The alternative, however, was much
worse: Tillerson
said that all options,
including military ones, were on the
table.
All of
the military options come with
unacceptable risks of retaliation
and escalation to full-scale war.
The United States could try to
destroy a single missile launch,
take out as much of North Korea’s
nuclear complex as possible, or
attempt a full regime change a la
Iraq. “North Korea would perceive
even a limited strike as the start
of a war,” Max Fisher
points out
in The New York Times, “and
respond with its full arsenal.”
Given the relatively crude ICBM
capability that North Korea
currently possesses, the people who
would suffer from an escalation
would be Koreans, Japanese, and
Chinese.
Perhaps Trump is simply trying to
scare the Chinese into doing more to
rein in its erstwhile ally.
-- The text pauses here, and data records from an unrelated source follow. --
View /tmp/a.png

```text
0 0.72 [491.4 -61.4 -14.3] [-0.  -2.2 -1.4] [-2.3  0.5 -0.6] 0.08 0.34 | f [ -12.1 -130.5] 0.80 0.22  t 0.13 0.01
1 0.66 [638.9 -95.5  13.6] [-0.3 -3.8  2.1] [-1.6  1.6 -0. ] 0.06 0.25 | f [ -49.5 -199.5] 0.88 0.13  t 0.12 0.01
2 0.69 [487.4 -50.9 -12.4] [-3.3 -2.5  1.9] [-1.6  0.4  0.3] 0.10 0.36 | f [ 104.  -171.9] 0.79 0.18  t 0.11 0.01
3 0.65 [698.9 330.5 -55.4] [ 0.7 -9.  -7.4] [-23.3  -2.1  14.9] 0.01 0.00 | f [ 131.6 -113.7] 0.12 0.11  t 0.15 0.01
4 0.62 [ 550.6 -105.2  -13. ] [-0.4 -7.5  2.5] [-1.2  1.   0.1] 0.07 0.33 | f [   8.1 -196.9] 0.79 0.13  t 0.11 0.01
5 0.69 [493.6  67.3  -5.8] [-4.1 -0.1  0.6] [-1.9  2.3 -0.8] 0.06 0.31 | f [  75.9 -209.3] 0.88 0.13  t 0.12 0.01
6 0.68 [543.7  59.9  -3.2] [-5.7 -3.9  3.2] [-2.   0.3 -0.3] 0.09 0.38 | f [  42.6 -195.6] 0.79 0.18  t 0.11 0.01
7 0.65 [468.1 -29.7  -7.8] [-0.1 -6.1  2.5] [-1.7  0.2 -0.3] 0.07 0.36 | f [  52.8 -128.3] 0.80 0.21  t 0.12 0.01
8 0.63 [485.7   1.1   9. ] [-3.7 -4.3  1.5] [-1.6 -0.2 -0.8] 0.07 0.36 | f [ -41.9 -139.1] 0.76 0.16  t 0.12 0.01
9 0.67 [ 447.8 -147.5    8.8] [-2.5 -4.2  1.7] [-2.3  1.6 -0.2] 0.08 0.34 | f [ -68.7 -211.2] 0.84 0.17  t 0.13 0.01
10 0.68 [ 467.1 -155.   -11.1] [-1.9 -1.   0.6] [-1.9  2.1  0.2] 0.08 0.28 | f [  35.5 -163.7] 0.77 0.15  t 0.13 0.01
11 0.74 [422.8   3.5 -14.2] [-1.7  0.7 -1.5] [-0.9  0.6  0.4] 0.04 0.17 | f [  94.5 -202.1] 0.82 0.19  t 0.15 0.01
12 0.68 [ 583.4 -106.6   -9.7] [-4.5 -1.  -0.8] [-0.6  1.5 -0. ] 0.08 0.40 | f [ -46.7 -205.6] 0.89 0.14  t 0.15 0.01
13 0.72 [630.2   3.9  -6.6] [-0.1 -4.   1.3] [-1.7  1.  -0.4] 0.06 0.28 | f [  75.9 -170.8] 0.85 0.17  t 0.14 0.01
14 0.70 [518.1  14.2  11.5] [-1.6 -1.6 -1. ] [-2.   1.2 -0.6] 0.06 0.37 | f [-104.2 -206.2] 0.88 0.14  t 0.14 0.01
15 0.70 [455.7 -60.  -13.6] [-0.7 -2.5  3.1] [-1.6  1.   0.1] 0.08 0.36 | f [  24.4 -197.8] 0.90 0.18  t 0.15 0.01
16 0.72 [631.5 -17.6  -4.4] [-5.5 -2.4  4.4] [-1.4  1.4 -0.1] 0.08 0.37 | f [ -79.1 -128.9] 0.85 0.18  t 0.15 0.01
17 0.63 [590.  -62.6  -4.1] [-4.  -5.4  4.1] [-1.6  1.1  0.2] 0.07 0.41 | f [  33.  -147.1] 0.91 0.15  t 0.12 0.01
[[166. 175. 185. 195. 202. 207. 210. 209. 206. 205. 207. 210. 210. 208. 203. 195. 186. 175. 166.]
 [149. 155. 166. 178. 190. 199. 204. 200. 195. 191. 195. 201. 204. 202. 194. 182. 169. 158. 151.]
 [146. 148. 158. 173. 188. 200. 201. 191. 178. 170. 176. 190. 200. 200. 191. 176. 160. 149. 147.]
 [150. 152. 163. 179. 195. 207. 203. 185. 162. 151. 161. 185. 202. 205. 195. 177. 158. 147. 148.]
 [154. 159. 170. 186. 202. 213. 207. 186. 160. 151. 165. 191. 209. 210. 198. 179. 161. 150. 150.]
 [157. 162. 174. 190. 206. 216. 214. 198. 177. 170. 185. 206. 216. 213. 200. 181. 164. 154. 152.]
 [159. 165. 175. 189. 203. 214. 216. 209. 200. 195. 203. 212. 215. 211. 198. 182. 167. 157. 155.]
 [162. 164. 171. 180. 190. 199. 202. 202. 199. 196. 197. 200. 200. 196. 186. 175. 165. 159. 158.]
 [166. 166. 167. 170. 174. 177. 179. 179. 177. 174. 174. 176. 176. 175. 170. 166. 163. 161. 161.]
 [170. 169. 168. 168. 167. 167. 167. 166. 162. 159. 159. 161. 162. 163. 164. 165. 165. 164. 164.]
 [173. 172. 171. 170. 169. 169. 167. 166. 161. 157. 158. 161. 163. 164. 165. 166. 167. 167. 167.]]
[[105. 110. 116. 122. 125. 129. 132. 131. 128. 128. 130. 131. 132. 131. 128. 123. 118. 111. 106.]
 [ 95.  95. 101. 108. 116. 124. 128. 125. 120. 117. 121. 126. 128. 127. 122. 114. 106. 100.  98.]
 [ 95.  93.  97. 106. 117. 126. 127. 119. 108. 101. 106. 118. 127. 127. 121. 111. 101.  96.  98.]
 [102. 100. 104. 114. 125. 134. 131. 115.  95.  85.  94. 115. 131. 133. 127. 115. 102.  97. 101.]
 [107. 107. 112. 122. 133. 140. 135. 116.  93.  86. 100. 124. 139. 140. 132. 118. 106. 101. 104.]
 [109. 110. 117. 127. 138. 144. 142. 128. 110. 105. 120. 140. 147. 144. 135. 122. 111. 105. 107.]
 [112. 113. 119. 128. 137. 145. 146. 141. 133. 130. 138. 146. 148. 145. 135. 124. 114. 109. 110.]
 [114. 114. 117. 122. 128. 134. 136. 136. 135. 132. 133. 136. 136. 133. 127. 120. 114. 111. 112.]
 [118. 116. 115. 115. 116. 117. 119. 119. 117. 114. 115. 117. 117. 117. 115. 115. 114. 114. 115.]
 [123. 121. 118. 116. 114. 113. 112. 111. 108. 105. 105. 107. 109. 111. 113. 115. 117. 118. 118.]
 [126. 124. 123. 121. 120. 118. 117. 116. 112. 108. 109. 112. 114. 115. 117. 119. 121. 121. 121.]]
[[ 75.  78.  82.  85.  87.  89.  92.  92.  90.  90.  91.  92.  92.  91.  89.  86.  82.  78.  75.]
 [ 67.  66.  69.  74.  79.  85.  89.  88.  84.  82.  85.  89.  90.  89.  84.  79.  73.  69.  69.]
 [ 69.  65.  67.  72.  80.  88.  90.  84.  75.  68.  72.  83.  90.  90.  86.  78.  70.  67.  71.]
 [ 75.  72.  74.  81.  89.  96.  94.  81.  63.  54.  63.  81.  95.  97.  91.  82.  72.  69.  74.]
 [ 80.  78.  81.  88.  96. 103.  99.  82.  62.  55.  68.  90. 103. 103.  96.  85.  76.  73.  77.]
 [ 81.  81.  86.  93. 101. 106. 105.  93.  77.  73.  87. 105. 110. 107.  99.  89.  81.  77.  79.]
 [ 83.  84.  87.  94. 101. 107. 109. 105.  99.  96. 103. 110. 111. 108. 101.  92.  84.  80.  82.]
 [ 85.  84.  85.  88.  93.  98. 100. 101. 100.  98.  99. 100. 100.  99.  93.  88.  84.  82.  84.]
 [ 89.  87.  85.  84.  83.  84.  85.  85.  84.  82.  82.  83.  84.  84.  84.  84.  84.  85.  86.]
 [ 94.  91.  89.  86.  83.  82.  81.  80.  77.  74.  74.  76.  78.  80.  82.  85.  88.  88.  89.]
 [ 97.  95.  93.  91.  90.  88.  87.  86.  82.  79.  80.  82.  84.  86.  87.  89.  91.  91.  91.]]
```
But
China doesn’t have that kind of
influence in Pyongyang (just as it
doesn’t have that kind of influence
in Washington to change the Trump
administration’s policies).
Or perhaps the Trump administration
will go to war simply out of a
general attitude of un-strategic
impatience.
Beyond ISIS and Pyongyang
Building the Navy up to 350 ships
and inducting another 60,000 people
into the Army have little to do with
dealing with either ISIS or North
Korea, unless the Trump
administration anticipates sending
another large occupation force to
the Middle East or Asia. Even Trump
knows that dispatching tens of
thousands of American troops to a
warzone is a political mistake.
Partly
Trump’s moves are about ensuring
that the military is on his side.
Partly it’s about tilting government
in general away from soft power and
toward hard power. Partly it’s about
Trump’s personal vulnerability on
military matters
given his decision not to fight
in Vietnam. It wouldn’t be the first
time that a guy stocked up on
weapons as part of a grand scheme of
compensation.
There’s
been speculation that Trump is
really bulking up for a
showdown with China.
Given Trump’s phone call with
Taiwan, his threats to impose
tariffs on Chinese imports, and his
bellicose rhetoric about China’s
role in the island dispute in the
South China Sea, there does seem to
be some good evidence for this
possibility. But the Trump
administration has recently dialed
back the hostility. Trump
himself assured
Chinese leader Xi Jinping of U.S.
commitment to the “one-China”
policy. Tillerson followed with a
visit in Beijing that
emphasized
“mutual respect.”
The uncomfortable truth is that
Trump probably doesn’t have any
specific war-fighting scenario
beyond laying waste to ISIS
territory and declaring mission
accomplished over the smoking ruins.
Rather, he wants to put the United
States on a permanent war footing as
a way to sustain his unpopular
presidency.
Until a challenger emerges that can
focus U.S. national security
concerns, Trump will let fire at
range of targets such as terrorists,
journalists, and Germans. Perhaps
his provocative rhetoric and actions
will encourage some small country to
stand up suicidally against the
United States and allow Trump to
declare a Grenada-like or
Panama-like victory.
Like
the $19.5 billion that the Trump
administration
is giving NASA
for its Mars program, Trump’s war
plans are a long shot. Casinos know
that once a gambler wins on a long
shot, they’ll go bankrupt trying to
reproduce that once-in-a-lifetime
event. Unfortunately, bankruptcy in
Trump’s case means collective ruin
for the rest of us.
Any chance we can convince NASA to
send Trump on its first manned
mission to Mars — so that he can
return to the planet that birthed
him?
John
Feffer is the director of Foreign
Policy In Focus and the author of
the dystopian novel
Splinterlands.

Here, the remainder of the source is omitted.